We’ve also listened to feedback and made enhancements to Windows 7 BitLocker to provide a better experience for IT Pros and for end users. One of the simple enhancements we made is to right-click enable the BitLocker protection of a disk volume. Now I can go to Windows Explorer and right click any disk volume, including my removable BitLocker To Go volumes, and encrypt them right there without having to go to the Control Panel.

Another big change was the addition of Data Recovery Agent (DRA) support for all protected volumes. The DRA is a certificate-based data recovery agent that can be utilized to recover the contents of any BitLocker protected volume. Since the group policy settings are separate for Operating System Drives, Fixed Data Drives, and Removable Data Drives, customers have flexibility in how they want to configure their recovery options for the different threats that each separate drive type may experience.

With BitLocker and BitLocker To Go, enterprises can rest assured that their information and data is secure, no matter where their employees are working. I know I feel better knowing my laptop and all of my USB sticks are protected!

Internet Explorer 8

I know folks are more concerned than ever about protecting themselves while online, particularly form identity theft, malware, and other potentially dangerous online threats. I feel like we have done a lot in the platform and the security technologies we have been talking about this week (Firewall, DirectAccess, BitLocker To Go and AppLocker) are a part of the protection equation. But Internet Explorer 8 is also another huge piece of the equation as users spend more time online, in their browsers. IE 8 is the most secure web browser on the market and provides another, vital layer of defense against online threats.

We built upon the phishing protection in Internet Explorer 7 with the SmartScreen Filter, which now adds protection from malware – a threat that is growing significantly faster than phishing.

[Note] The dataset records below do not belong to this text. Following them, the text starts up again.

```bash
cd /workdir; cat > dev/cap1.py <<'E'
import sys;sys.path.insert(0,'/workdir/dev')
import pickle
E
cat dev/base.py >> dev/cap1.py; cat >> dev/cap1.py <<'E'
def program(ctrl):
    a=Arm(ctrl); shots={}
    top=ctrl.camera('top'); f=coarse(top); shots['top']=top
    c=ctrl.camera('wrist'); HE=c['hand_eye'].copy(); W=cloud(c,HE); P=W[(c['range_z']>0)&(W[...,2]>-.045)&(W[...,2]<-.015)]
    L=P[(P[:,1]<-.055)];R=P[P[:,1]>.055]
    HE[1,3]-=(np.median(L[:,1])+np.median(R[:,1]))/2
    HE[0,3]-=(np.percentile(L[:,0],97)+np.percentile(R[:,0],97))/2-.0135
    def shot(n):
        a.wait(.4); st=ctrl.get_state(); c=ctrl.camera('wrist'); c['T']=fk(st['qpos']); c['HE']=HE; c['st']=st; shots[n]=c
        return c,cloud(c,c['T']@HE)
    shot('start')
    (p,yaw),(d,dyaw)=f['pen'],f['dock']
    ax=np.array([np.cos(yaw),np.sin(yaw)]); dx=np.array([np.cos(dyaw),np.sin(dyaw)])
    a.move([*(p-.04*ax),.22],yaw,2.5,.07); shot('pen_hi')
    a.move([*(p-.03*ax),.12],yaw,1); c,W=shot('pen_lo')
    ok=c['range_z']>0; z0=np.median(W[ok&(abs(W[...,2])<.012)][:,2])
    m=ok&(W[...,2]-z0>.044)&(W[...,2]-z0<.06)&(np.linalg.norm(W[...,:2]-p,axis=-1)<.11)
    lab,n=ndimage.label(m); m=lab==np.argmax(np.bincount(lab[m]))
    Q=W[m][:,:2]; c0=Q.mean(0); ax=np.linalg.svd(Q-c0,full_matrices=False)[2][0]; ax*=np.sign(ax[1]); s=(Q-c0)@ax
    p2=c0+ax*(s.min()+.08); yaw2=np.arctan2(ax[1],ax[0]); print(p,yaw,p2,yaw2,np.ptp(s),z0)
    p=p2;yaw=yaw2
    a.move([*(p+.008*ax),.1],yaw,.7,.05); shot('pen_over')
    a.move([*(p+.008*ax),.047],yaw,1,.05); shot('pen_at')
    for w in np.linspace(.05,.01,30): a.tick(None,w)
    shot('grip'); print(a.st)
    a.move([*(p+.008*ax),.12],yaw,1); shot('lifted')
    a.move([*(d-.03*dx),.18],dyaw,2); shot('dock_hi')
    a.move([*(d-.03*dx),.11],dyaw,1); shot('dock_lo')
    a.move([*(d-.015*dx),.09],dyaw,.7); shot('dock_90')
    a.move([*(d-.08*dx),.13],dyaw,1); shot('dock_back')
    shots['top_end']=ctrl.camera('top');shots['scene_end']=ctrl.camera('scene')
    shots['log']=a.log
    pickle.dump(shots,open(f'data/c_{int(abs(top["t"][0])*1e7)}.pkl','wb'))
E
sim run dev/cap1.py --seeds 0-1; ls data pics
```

We also built in support for protecting users against type-1 (or “reflection) Cross-Site Scripting (XSS) attacks. XSS threats try to exploit vulnerabilities in the websites we visit and are quickly becoming one of the most prevalent ways web sites can be compromised. The bad news for you and I is that an XSS attack can help a bad guy steal our usernames and passwords for our online bank accounts or other confidential information. The XSS filter in IE 8 uses heuristics to detect such attacks and, when they are detected, prevent their execution. This should help you and I safe from the most common form of XSS attacks in use today.

Another innovation concerns ClickJacking. While a lot or people have heard of phishing attacks, a new kind of phishing attack called ClickJacking is on the rise. ClickJacking occurs where an attacker’s web page deceives a person into clicking on content from another website without realizing it – so they’re clicking on something that, for instance, buys something from the site, changes settings on their browser, or provides advertisements that these cybercriminals get paid for. ClickJacking Protection in IE is a feature that allows Web site content owners to put a tag in a page header that will help prevent ClickJacking.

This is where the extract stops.